Its not Interest Rates reduction its Under Cutting for Housing Financiers

By Accommodation Times Bureau
By Dr Sanjay Chaturvedi

On the pretext of reducing the interest rates on home loans, Teaser Rates are back. Housing Financiers follow their own Prime Lending Rates (PLR) and for this, RBI have already released the banks to follow the PLR. RBI announces PLR just for indicative level only. Hence every bank has its own PLR. According to Union Budget proposals, the interest rates on home comes under priority sector up to Rs.25 lakh for which government gives subsidy of 1% through National Housing Bank refinancing schemes. For this, Government had given funds to National Housing Bank and allowed it to raise funds through Capital Gain Tax exemption bonds.
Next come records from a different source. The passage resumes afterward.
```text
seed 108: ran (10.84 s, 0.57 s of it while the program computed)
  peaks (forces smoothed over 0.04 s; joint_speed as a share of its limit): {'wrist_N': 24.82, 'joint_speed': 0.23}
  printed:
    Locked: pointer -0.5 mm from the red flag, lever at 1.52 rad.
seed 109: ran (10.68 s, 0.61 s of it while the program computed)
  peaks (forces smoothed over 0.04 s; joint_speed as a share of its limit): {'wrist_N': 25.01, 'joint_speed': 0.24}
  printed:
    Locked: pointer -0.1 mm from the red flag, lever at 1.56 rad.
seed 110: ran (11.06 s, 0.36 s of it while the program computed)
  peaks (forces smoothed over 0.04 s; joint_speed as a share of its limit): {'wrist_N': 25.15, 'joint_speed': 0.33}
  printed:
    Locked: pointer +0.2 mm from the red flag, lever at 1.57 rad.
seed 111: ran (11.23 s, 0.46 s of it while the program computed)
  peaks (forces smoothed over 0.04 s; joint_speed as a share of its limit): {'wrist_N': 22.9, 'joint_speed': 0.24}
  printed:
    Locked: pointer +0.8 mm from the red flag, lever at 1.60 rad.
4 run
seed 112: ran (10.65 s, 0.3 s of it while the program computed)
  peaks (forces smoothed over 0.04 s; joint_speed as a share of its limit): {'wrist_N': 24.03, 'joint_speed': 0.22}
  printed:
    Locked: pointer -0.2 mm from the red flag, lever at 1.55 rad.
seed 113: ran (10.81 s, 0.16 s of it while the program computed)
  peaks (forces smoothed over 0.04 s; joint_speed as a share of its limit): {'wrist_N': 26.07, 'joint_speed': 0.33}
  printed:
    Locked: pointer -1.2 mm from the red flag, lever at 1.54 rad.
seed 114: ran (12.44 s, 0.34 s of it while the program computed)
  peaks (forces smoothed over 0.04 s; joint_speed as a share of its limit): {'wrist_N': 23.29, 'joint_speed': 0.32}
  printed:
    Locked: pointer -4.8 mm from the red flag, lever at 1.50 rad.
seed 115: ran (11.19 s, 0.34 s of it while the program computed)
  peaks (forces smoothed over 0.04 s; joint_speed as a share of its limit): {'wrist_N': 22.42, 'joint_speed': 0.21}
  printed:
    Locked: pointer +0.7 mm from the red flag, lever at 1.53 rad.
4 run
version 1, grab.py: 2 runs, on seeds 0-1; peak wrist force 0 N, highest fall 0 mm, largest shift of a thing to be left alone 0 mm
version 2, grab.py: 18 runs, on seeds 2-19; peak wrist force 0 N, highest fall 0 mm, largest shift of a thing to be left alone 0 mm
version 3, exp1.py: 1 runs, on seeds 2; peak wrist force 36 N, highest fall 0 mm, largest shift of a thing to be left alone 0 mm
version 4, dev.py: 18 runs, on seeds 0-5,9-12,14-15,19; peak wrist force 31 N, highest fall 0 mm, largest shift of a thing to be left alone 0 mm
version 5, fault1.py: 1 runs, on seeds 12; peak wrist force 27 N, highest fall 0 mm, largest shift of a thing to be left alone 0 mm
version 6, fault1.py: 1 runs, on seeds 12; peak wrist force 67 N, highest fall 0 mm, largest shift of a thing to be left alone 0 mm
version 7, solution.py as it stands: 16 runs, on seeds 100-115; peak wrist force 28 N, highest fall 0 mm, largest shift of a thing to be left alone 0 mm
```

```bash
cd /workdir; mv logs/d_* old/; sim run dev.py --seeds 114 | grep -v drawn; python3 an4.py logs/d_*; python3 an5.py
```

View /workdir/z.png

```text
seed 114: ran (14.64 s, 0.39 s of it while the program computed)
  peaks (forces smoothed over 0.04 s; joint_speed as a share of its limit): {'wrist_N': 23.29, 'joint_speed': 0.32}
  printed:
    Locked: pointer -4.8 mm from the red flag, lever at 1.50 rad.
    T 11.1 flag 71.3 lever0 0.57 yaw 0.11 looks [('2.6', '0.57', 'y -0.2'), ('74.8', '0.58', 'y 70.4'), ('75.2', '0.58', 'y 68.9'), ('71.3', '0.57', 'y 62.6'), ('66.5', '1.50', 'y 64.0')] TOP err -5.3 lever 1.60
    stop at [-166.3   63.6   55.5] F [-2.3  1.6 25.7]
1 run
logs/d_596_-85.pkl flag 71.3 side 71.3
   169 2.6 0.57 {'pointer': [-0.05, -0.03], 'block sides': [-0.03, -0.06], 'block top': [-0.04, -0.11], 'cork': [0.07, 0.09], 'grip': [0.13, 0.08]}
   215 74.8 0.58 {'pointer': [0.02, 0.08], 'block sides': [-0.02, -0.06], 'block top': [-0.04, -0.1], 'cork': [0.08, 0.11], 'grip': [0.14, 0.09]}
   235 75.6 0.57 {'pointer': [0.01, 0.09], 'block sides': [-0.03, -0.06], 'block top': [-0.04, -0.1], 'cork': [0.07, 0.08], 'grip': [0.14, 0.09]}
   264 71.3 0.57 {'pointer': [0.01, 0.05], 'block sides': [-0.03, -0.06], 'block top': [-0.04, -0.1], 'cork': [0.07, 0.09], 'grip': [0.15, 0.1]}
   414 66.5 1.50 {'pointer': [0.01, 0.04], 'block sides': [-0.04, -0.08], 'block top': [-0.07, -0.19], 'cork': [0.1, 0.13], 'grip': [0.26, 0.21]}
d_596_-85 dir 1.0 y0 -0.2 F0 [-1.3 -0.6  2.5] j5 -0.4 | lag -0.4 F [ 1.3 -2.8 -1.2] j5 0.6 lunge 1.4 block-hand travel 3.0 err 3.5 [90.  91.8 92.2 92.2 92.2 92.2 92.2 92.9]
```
Now under these circumstances, act of Banks reducing the rates is sheer market forces pressures and nothing to do with the RBI policies and various credit rates by which RBI controls the inflation and other currency related issues. DSAs and agents of banks are now undercutting each other’s clients because Real Estate industry is going through its worst phase and nothing is moving. Volumes have declined and new clients are not entering into.

To survive in the housing finance market, the players are now under cutting in the name of Teaser Rates. The new reduced rates are not for existing clients. Under floating rate options, borrower must get the advantage of reducing the interest rate but unfortunately, these reduced rates are not for existing customers of the banks but from either other banks or new customers.

Foreign Banks are more aggressively luring the under cutting by not announcing in the public but their agents are active in the market. The first two to three years leverages are been given and then again same old bad practice prevails as to not to give advantage of interest rate reduction to the borrower of floating rate housing finance.